PARKSIDE—After four years of planning, a two-year lawsuit and a lively community process, a new Boston Healthcare for the Homeless Program (BHCHP) respite care facility at 461 Walnut Ave. broke ground earlier this month.
The Jamaica Plain Neighborhood Development Corporation (JPNDC) development, now called Walnut Avenue Apartments, will turn the former Barbara McInnis House, across from White Stadium in Franklin Park, into a medical care facility with 20 beds on the ground floor and 30 studio apartments for medically frail and elderly homeless people on the upper two floors. Pine Street Inn will operate the housing component.

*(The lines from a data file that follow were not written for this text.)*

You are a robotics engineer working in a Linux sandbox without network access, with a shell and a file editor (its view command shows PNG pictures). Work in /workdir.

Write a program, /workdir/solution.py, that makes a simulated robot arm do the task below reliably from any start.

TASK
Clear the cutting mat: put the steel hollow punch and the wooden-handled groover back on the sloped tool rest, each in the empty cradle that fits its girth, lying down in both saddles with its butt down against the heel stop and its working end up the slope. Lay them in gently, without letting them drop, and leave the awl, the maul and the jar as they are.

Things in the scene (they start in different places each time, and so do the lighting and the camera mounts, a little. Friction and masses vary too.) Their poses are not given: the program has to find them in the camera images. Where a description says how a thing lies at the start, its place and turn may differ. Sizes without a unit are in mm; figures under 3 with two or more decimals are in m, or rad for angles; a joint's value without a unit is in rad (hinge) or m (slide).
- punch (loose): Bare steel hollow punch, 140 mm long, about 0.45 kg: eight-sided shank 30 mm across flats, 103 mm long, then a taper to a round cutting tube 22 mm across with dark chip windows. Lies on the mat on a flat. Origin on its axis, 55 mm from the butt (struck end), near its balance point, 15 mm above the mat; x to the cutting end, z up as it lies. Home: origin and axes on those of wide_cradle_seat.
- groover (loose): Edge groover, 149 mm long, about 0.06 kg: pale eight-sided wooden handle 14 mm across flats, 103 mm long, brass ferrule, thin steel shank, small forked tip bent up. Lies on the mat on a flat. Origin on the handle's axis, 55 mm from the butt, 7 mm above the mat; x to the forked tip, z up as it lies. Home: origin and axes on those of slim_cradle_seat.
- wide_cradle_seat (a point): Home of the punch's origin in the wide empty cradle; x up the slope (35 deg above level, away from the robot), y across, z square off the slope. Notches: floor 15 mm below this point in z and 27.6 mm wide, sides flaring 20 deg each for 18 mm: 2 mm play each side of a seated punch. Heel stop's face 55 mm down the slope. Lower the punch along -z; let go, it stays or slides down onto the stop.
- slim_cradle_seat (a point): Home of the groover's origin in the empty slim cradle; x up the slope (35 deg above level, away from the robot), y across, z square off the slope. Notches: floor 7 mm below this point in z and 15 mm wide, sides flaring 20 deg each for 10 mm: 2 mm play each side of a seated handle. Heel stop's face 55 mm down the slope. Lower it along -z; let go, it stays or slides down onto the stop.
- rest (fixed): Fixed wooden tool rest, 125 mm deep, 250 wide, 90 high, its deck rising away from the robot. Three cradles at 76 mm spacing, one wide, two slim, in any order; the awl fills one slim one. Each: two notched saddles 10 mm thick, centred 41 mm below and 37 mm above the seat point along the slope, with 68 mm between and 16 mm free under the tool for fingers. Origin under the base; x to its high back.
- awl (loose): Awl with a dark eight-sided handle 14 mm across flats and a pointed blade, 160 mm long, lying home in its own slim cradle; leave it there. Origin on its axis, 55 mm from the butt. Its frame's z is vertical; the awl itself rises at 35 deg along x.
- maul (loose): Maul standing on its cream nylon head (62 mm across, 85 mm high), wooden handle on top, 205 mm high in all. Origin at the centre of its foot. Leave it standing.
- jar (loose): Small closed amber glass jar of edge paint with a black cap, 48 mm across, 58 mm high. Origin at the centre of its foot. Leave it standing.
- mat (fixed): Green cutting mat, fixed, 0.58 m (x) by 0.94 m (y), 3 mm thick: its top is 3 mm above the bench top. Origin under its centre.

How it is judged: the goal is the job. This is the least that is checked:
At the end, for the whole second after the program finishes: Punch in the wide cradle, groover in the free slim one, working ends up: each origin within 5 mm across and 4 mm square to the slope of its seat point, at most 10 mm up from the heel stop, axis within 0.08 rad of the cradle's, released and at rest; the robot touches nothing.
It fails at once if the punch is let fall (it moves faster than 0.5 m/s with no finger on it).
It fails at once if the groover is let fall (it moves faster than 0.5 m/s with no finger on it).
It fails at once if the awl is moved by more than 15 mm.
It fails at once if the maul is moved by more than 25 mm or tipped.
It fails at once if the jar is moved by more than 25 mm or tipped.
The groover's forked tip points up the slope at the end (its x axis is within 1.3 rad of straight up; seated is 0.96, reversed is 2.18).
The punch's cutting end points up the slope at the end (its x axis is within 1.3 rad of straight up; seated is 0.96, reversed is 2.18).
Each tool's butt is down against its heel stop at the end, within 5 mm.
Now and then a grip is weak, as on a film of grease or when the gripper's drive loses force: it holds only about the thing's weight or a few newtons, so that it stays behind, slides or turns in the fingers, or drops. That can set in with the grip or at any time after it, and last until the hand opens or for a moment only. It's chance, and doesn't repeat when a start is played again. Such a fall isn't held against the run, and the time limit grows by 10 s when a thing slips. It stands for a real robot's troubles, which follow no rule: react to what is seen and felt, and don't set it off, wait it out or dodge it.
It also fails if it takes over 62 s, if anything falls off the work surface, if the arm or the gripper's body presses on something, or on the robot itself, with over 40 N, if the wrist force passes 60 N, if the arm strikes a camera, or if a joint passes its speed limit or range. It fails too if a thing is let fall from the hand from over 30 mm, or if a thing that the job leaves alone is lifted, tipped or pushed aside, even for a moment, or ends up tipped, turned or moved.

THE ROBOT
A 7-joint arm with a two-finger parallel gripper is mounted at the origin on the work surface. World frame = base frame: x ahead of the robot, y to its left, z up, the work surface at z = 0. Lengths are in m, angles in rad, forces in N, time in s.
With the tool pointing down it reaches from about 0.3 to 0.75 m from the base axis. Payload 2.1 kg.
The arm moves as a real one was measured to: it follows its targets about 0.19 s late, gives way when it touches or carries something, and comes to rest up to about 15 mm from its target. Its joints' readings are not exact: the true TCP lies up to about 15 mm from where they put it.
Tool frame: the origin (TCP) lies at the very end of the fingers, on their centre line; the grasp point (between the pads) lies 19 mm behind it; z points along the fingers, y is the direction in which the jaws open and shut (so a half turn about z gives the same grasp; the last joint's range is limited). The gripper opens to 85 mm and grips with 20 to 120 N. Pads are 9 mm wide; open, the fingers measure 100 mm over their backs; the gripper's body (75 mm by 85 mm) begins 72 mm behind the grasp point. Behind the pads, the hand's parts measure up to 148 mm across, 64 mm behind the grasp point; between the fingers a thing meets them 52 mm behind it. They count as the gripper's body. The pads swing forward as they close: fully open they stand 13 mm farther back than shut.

“We are just delighted that everything has come together and we are finally able to move forward,” JPNDC Executive Director Richard Thal told the Gazette this week. “It only happened because we got so much support from the community.”
An official groundbreaking ceremony will take place on November 1.
Construction is expected to be completed in late 2015, with full occupancy in early 2016.
A group of 11 residents filed a lawsuit against the Boston Redevelopment Authority (BRA) and the developers in hopes of halting the project soon after a November 2010 BRA decision allowing the redevelopment. The suit claimed that the BRA and the developers wrongly classified the property as “blighted, decadent or decayed” to ease zoning approval of this project.
That lawsuit was rejected by a lower court judge and finally ended in December 2012, after the state Supreme Judicial Court denied further appeal.
BHCHP housed its 90-bed respite care McInnis House at the Walnut Avenue site until it moved to larger quarters in the South End in 2008.
Before BHCHP opened McInnis house in 1993, 461 Walnut Ave. was the Stadium Manor Nursing Home, which operated on the site as far back as 1980.
Medical respite care is the term used for short-term medical and recuperative services for homeless people too sick to stay in shelters, but not sick enough for a hospital stay.